Scriptural and Theological Buttresses to Understanding Winning as a 3rd Order Good

In Josef Pieper’s wonderful little book, The Christian Idea of Man, he emphasizes the importance of the virtue of prudence, by insisting that “one who does not know how things really are cannot do good; for the good accords to reality.”1What Pieper means is that prudence allows one to have a proper perspective, to, as MacIntyre puts it in the epigraph that started this blog series, “distinguish what it is worth caring about a great deal” from what is worth caring about “a good deal less” from what is “not worth caring about at all.”2 In doing so, Pieper argues that we must also exercise the virtue of courage so that we fear what is truly terrible and do not make moral compromises or commit evil acts in hope of avoiding losses or harms that are not (seen in the prudential light of eternity) of lasting consequence. In our immediate context, this means that virtue always trumps victory. The Roman philosopher and theologian Boethius makes the same point this way:

Now if a man rejoiced in receiving glory from an outside source, then some other person or the man who conferred the glory would be able to take it away. But since every virtuous man receives his glory from his own virtue, then he will lose his reward only when he ceases to be virtuous.3

What further light does this apparently abstract theology of two Cardinal Virtues shed on our examination of the place of winning in sport? I would suggest the following three points.
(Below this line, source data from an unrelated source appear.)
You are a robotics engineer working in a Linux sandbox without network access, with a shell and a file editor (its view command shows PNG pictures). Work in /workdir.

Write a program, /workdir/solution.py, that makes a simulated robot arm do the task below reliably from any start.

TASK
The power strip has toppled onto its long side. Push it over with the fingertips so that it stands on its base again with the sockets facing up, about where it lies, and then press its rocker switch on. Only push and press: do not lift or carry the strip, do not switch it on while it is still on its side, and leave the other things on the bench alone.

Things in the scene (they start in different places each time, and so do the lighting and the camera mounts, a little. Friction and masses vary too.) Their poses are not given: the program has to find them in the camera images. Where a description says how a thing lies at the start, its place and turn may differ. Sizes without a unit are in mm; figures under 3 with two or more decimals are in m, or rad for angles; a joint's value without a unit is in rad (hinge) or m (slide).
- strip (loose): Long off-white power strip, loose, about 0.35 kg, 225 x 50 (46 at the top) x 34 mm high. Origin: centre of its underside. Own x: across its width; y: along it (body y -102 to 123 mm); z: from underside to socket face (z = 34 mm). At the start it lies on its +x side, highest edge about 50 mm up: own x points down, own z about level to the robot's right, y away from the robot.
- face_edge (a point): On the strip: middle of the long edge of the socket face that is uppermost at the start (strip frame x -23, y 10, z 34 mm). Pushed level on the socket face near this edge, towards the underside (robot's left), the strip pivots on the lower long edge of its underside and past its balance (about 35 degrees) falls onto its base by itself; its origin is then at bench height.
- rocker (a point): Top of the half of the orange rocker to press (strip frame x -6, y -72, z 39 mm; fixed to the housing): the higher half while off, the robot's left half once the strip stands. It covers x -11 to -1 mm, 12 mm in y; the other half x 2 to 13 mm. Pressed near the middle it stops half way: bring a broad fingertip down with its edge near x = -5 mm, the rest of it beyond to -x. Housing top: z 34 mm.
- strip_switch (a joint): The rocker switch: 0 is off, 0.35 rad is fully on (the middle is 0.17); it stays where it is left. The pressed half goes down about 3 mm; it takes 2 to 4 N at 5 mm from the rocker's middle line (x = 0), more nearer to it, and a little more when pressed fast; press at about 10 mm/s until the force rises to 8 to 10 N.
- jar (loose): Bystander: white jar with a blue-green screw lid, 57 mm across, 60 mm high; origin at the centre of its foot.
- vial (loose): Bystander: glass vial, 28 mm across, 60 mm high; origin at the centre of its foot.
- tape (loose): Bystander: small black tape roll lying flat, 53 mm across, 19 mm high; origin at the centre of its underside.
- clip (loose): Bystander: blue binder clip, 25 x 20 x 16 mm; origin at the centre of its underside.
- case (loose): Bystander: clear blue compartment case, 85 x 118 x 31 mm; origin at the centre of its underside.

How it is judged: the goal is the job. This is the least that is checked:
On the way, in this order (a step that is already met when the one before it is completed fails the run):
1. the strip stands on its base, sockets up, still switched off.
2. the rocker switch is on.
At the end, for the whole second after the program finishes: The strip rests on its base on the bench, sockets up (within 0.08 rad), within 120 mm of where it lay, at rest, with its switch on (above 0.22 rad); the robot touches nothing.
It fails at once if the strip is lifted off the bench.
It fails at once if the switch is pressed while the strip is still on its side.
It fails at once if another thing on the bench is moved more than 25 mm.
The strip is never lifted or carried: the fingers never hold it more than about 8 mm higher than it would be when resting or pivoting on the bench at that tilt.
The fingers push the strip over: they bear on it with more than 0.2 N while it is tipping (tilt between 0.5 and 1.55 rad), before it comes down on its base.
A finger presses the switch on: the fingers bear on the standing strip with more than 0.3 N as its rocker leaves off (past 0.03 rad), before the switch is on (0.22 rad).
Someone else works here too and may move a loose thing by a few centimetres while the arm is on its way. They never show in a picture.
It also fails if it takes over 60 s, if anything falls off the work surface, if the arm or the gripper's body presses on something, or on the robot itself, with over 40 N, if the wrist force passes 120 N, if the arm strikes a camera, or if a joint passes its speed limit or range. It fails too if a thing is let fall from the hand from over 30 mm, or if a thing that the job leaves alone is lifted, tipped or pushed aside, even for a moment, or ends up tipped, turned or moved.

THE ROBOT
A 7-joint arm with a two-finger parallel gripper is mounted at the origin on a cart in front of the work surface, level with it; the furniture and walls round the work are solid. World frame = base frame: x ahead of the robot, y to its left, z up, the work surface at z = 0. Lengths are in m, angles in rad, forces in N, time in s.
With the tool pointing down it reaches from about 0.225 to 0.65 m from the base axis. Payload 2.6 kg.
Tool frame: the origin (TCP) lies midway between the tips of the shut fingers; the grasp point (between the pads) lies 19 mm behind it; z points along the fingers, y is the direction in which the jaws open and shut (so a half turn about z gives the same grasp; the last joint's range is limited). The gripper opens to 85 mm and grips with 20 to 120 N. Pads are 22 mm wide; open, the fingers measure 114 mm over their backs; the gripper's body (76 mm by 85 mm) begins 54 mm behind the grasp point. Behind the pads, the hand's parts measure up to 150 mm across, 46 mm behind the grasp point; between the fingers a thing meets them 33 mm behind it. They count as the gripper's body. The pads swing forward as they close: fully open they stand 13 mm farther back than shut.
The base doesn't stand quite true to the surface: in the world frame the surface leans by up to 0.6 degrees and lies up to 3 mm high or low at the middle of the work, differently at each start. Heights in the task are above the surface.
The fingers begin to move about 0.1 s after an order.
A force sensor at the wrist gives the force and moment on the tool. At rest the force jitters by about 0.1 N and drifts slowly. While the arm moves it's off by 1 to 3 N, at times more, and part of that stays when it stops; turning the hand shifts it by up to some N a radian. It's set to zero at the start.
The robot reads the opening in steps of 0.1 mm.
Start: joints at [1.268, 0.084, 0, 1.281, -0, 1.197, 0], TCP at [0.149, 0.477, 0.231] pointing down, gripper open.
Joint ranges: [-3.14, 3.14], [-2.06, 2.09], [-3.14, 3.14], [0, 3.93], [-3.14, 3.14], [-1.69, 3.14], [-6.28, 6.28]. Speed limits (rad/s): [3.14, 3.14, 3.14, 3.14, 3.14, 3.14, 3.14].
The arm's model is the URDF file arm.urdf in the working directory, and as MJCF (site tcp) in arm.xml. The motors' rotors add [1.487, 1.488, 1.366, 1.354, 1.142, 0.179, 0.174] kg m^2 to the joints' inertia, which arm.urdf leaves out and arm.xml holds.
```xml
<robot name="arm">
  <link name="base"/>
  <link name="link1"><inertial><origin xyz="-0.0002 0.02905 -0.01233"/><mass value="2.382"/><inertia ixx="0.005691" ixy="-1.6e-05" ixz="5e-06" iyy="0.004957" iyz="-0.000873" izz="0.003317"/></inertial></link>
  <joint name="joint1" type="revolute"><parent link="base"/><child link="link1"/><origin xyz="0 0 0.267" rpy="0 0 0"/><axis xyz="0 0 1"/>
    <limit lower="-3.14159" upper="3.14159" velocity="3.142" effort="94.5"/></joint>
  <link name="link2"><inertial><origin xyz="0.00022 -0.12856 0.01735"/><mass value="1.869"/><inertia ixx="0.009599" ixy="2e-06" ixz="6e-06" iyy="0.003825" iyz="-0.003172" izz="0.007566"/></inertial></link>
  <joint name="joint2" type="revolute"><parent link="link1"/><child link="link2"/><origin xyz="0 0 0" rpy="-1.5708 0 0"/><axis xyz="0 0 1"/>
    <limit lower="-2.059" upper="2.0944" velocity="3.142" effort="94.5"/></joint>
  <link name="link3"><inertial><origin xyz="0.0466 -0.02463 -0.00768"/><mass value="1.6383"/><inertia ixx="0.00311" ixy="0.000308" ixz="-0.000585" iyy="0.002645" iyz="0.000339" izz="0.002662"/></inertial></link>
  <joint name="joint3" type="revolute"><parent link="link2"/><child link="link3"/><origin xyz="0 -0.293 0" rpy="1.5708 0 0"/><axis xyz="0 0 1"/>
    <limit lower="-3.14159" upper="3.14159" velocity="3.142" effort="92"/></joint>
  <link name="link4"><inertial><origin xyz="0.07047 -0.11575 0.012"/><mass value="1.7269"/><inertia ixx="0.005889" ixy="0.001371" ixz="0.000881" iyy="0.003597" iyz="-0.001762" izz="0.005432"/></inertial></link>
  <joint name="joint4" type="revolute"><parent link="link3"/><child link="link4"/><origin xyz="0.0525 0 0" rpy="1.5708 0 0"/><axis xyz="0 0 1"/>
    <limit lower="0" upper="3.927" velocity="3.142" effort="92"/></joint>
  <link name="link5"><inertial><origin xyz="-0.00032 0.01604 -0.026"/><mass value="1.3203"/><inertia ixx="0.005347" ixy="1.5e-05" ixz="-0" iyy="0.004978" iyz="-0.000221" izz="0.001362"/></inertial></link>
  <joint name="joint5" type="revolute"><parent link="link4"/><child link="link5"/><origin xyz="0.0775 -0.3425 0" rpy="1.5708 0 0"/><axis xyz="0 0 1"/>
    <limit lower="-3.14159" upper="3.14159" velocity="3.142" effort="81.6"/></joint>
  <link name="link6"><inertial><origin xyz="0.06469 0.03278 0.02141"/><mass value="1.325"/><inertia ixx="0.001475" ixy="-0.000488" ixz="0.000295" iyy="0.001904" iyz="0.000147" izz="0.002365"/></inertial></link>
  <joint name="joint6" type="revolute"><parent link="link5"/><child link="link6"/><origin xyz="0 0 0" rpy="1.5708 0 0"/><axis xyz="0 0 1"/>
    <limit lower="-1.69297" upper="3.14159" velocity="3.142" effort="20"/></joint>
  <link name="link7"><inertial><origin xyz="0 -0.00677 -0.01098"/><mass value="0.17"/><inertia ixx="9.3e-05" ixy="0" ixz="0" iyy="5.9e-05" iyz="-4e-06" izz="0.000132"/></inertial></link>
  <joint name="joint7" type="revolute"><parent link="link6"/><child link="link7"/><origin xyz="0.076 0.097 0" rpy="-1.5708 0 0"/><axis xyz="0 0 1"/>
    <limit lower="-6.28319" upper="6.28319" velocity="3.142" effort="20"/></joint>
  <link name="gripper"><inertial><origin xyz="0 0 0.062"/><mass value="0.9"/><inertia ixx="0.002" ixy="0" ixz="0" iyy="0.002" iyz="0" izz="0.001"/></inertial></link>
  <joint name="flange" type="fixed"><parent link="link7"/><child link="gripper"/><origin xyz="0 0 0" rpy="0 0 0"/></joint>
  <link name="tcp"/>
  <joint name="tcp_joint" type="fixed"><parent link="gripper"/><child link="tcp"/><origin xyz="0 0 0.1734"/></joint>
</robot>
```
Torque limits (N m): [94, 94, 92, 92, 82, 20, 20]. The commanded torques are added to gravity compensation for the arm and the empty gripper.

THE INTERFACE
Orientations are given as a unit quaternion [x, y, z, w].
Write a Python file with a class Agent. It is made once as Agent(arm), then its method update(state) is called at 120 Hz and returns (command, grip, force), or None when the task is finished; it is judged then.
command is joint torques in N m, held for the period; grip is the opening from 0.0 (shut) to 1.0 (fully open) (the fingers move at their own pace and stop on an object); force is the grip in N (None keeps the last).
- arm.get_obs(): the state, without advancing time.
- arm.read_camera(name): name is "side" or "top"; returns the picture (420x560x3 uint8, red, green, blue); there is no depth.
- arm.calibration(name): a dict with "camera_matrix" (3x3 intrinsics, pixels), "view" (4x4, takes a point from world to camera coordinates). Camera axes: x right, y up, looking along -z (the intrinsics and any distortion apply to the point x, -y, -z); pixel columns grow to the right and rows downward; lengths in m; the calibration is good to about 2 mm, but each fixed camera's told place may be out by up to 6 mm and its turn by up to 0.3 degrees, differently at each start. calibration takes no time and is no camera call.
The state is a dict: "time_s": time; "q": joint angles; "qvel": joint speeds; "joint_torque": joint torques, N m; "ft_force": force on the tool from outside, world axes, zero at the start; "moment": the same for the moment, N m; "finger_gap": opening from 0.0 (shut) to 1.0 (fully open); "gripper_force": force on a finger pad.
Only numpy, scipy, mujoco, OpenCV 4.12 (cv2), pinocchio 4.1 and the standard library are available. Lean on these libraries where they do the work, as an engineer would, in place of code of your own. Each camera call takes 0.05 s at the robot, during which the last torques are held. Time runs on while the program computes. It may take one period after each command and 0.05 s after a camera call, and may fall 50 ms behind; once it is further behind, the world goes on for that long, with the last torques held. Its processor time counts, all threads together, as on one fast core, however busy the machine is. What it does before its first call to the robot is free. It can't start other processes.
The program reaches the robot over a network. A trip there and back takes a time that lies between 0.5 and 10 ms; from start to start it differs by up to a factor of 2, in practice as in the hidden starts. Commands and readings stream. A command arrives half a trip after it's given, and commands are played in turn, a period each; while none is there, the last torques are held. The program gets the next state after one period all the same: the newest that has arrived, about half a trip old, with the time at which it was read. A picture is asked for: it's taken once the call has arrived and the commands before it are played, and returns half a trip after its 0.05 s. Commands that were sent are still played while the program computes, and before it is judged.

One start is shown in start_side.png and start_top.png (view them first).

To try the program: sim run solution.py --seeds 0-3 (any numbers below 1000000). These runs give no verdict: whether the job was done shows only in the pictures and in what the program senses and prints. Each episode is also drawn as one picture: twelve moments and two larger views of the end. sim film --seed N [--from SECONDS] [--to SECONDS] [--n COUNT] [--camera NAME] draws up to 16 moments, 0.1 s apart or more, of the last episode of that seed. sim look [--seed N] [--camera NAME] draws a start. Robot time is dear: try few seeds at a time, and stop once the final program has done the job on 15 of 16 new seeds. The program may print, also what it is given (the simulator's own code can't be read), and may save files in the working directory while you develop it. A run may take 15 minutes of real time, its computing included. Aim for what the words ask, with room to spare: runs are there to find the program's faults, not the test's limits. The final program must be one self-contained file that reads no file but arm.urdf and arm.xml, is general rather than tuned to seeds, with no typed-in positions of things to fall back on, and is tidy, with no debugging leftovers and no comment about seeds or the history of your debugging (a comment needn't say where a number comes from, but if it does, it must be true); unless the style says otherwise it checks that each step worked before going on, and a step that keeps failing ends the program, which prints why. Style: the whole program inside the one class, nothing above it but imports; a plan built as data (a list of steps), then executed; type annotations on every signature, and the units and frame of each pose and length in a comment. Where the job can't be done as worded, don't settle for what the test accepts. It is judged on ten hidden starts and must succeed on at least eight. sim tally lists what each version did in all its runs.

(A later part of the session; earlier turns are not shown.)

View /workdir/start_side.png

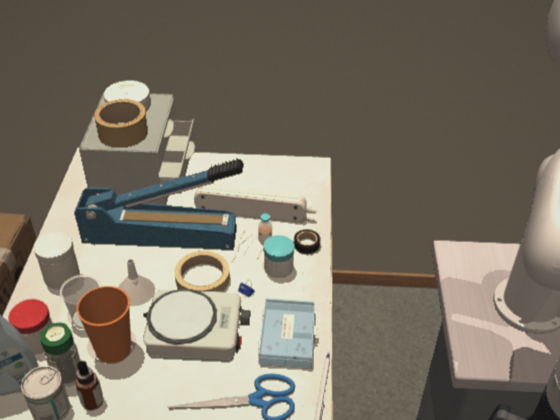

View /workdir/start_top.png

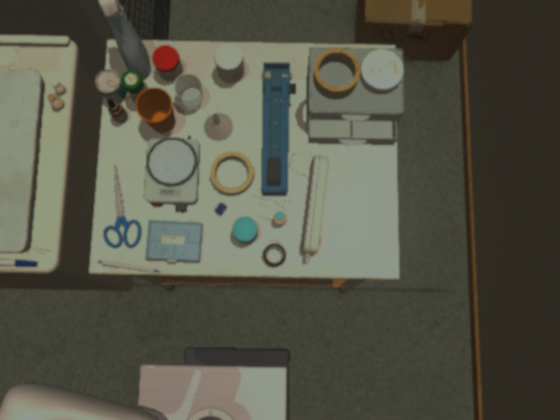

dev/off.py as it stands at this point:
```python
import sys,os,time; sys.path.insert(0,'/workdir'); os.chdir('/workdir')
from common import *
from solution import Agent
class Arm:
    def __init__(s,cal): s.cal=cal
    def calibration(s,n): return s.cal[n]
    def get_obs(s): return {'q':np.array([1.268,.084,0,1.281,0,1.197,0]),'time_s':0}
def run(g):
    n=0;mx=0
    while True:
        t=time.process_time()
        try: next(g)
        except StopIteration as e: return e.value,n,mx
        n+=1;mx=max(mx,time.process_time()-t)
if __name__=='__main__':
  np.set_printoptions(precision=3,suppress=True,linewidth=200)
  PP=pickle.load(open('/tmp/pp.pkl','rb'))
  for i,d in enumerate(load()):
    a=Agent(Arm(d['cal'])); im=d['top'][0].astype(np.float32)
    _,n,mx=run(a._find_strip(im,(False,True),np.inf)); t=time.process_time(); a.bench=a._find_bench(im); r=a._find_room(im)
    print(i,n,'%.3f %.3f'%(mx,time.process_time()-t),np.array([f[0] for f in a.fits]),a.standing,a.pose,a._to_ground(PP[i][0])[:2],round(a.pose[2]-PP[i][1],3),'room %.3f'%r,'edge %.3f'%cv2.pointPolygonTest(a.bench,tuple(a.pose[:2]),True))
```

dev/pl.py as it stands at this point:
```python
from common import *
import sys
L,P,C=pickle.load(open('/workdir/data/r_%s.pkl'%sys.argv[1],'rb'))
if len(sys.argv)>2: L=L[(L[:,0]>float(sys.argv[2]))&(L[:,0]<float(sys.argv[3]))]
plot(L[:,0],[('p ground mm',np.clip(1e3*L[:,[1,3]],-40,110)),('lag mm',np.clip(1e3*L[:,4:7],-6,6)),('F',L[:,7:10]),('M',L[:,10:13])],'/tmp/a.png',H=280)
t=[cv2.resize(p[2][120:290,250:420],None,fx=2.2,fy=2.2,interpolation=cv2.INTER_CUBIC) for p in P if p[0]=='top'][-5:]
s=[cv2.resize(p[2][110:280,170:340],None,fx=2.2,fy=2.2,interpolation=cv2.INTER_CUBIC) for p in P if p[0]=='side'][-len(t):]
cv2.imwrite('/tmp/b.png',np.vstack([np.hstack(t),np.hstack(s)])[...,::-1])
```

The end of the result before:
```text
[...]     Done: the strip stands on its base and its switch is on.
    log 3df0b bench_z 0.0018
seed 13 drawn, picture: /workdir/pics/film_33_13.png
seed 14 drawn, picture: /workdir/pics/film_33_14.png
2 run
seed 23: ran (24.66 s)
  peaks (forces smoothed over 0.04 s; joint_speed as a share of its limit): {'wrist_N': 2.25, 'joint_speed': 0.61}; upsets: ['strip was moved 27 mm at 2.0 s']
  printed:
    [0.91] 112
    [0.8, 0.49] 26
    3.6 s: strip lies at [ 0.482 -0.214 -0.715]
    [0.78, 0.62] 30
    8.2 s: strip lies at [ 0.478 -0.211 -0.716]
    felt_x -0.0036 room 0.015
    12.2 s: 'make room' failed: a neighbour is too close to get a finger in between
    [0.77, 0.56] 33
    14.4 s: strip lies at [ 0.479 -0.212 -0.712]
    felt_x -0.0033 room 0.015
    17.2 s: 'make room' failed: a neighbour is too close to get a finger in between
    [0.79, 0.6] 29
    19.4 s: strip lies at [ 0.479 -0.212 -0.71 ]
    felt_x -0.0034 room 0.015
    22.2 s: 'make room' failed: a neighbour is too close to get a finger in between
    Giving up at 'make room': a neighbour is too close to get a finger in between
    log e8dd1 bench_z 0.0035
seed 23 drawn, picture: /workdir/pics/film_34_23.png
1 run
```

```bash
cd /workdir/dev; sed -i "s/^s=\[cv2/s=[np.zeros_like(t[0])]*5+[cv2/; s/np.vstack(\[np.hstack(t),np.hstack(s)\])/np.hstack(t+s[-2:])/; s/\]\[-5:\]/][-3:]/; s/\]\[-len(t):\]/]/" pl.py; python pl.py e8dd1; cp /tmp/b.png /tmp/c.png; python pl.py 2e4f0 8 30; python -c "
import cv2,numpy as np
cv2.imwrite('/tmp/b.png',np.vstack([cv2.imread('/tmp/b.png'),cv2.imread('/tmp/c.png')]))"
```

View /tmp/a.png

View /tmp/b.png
First: Winning, as such, is always a far cry from a complete or accurate measure of virtue.

Similarly, losing, as such, is always a far cry from a “truly terrible” evil. Can it be a cause of sadness and disappointment? Sure. Is it something that can be grieved and lamented? Sure. But it is never a cause for despair, nor is the desire to avoid losing a justification of vice. Our faith, our neighbor and our love of God, are what finally matter.4

The concern one has, or does not have, for each of those things all reflect on the state of our souls, while winning or losing, considered in themselves, do not.  If we win, God’s grace saves us. If we lose, God’s grace saves us. In either case, it is the need for God’s grace, not athletic victory, which abides. “So, whether we live or die,” or whether we win or whether we lose, “we belong to the Lord” (Romans 14:8, NIV).  The continual reorientation of our hearts towards the love of God and neighbor is the ultimate measure of success. The pursuit of victory must be congruent with that reality to have any enduring value.

Second: It is where we stand in God’s eyes, not the eyes of the world, that matters.
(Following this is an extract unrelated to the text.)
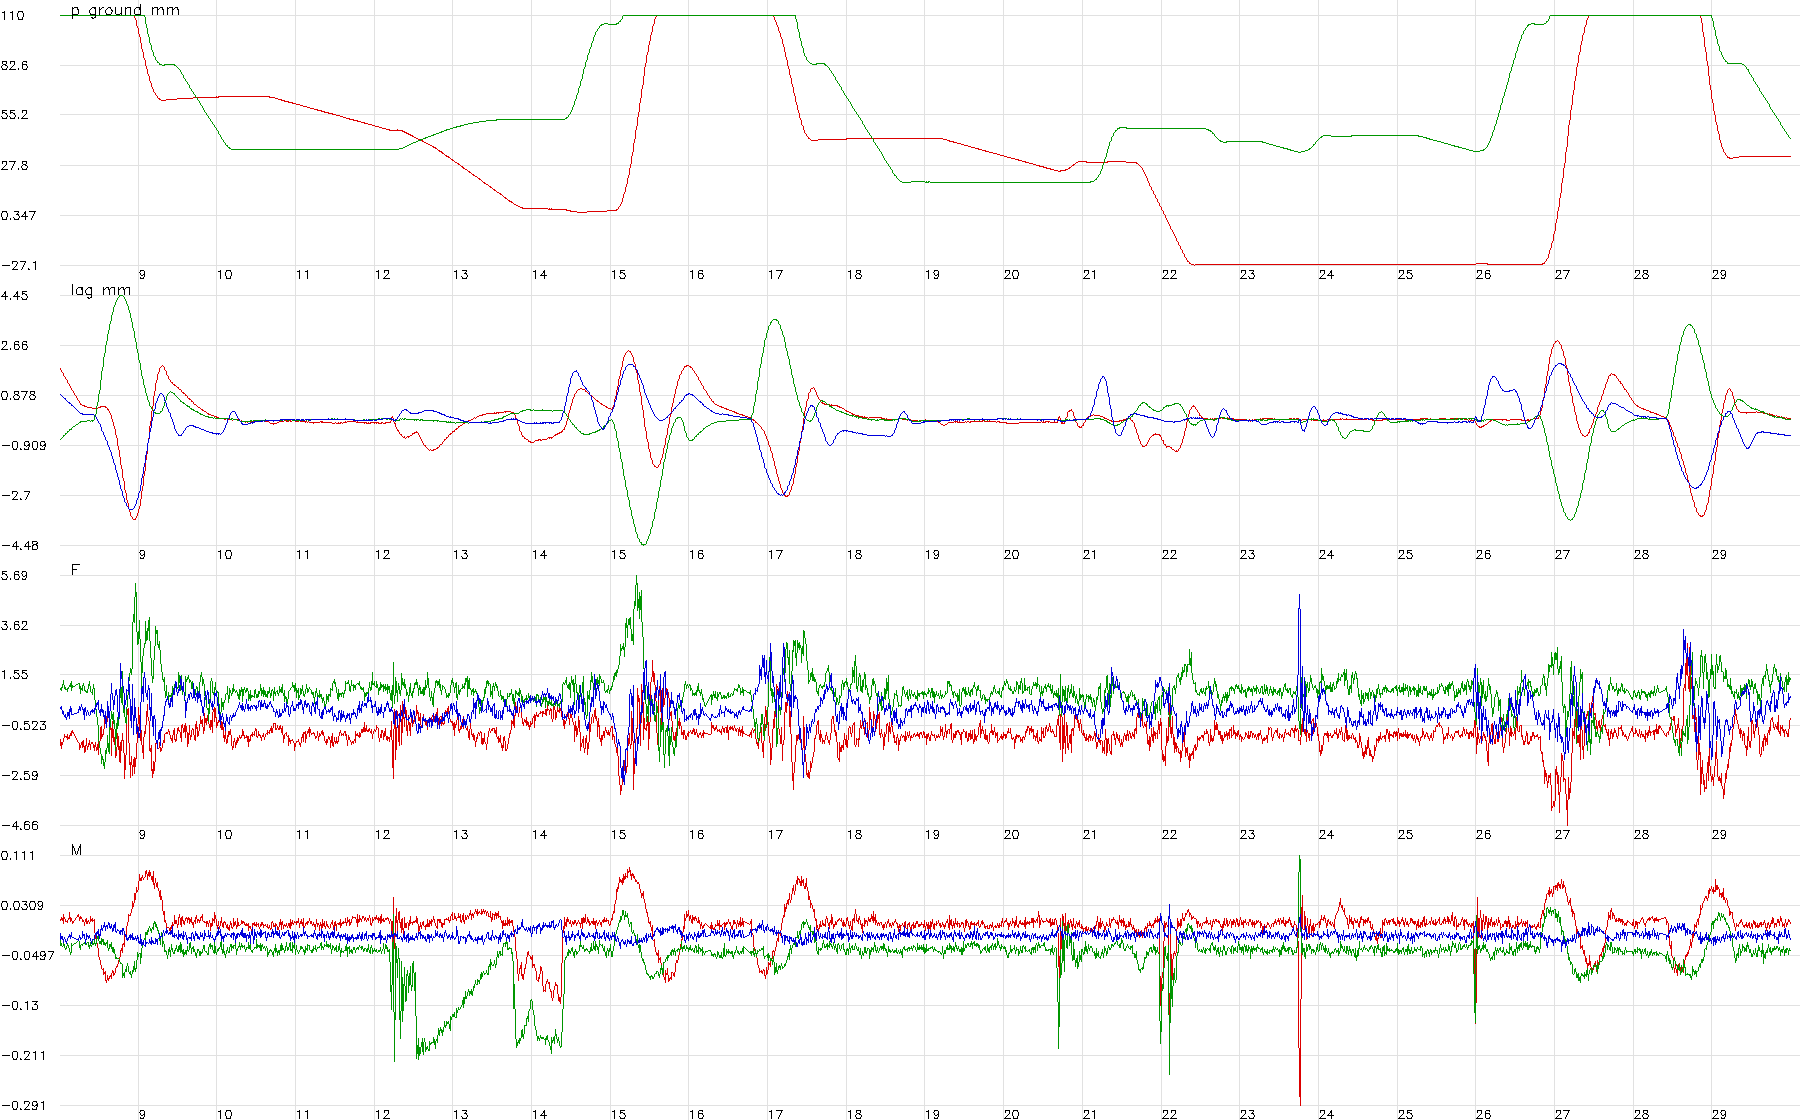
The number of “world records” or “state championships” or “All-Star nods” or “league titles” one achieves has no correlation, direct or otherwise, with how God sees us. Discipleship, humility, repentance, and the presence of faith, hope and love in our hearts is what God desires. I Samuel 16:7 puts this succinctly: “For the Lord does not see as man sees; for man looks at the outward appearance, but the Lord looks at the heart” (NKJV). Sporting discipline, training, skill development, and even the pursuit of victory can be a part of that process, but merely achieving victory is a blunt and therefore crude and inaccurate measure of such an orientation. The truth of this insight is made manifest in the countless instances of victors who in both word and deed demonstrate they are full of vices such as shallowness, pettiness, selfishness, vanity, and pride.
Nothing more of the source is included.